A Spontaneous Aurora Adventure
The summer heat was unbearable, so I idly rummaged through old photos at home.
Suddenly! A refreshing image caught my eye.
It was a set of photos from a winter trip to Finland and Norway a while back. Luckily, my Schengen visa hadn't expired yet, so while it was still valid, I found a local tour operator in Finland called YI TOUR OY online and booked a small-group custom tour—a spontaneous journey.
The trip lasted five days in total: three days in Finland and two days in Norway.
The main purpose was to see the legendary mysterious light—the Northern Lights—and to taste the Arctic delicacy—King Crab.
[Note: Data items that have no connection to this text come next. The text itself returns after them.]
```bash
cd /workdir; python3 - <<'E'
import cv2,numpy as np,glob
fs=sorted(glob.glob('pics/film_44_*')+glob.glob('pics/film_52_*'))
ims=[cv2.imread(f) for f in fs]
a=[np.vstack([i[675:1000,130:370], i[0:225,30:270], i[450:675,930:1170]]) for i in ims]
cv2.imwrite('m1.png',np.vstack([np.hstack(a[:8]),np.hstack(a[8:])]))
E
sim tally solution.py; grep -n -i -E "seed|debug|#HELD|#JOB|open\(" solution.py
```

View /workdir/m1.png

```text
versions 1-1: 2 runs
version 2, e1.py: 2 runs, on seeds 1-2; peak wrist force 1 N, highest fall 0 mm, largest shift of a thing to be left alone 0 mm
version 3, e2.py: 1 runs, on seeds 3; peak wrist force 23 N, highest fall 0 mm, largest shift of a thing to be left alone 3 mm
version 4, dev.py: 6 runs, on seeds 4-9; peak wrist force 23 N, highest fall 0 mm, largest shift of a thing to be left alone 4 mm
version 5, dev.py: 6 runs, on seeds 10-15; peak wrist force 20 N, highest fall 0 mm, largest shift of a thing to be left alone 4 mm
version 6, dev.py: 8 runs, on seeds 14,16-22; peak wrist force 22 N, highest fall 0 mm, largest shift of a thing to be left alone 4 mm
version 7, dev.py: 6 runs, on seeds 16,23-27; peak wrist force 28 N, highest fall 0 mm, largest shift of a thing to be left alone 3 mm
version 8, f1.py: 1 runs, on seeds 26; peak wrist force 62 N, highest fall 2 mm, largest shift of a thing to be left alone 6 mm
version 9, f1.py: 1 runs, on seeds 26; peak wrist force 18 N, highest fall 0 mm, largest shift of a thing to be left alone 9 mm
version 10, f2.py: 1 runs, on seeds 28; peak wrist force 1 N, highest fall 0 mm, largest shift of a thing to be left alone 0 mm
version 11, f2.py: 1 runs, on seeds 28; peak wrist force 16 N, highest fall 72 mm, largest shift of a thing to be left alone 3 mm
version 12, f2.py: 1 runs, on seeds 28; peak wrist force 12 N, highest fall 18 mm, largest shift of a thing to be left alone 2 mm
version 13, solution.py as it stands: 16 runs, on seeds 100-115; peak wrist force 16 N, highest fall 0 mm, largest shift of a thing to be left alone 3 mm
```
Finland, with one-third of its area within the Arctic Circle, is a world-renowned destination for chasing the aurora. From the end of August to the end of March the following year, there is a chance to see the Northern Lights. As long as it's dark, there is a certain probability of spotting them. As for the Lapland region in Finland, it is sparsely populated, so there is little light pollution. There are over 200 days a year with opportunities to see the aurora. The region is also home to the world-famous Santa Claus and glass igloo hotels.
Through Yi Tour, I successfully booked a glass hotel and was very lucky to see the Northern Lights during my stay.
Kirkenes is the King Crab capital of Norway. Originally just a fishing village, this local delicacy has become the main export product with the development of tourism. Originally, these crustaceans came from Russia, with a maximum diameter of 2.5 meters and a maximum weight close to 15 kilograms. This time, we caught crabs weighing around 6-7 kilograms in Kirkenes.
First, we took a snowmobile to the catching spot (which varies depending on the weather; in early summer and late season, a RIB boat may be used). Then, a local guide instructed us on how to pull up the crab pots, showed us how to handle them safely without getting pinched, and also guided us on how to take photos that make the crabs look more three-dimensional. After that, we were taken to a restaurant, where the crabs were boiled for about ten minutes in water made from melted icebergs mixed with a certain proportion of seawater. During this time, we enjoyed coffee or tea provided by the hotel. When the crabs were served, a fresh, savory aroma mixed with the scent of the sea filled the air. The crab legs were cooked in traditional Northern Norwegian style, served with bread, butter, mayonnaise, and lemon. The legs were very meaty; an adult would feel full after eating just two or three legs.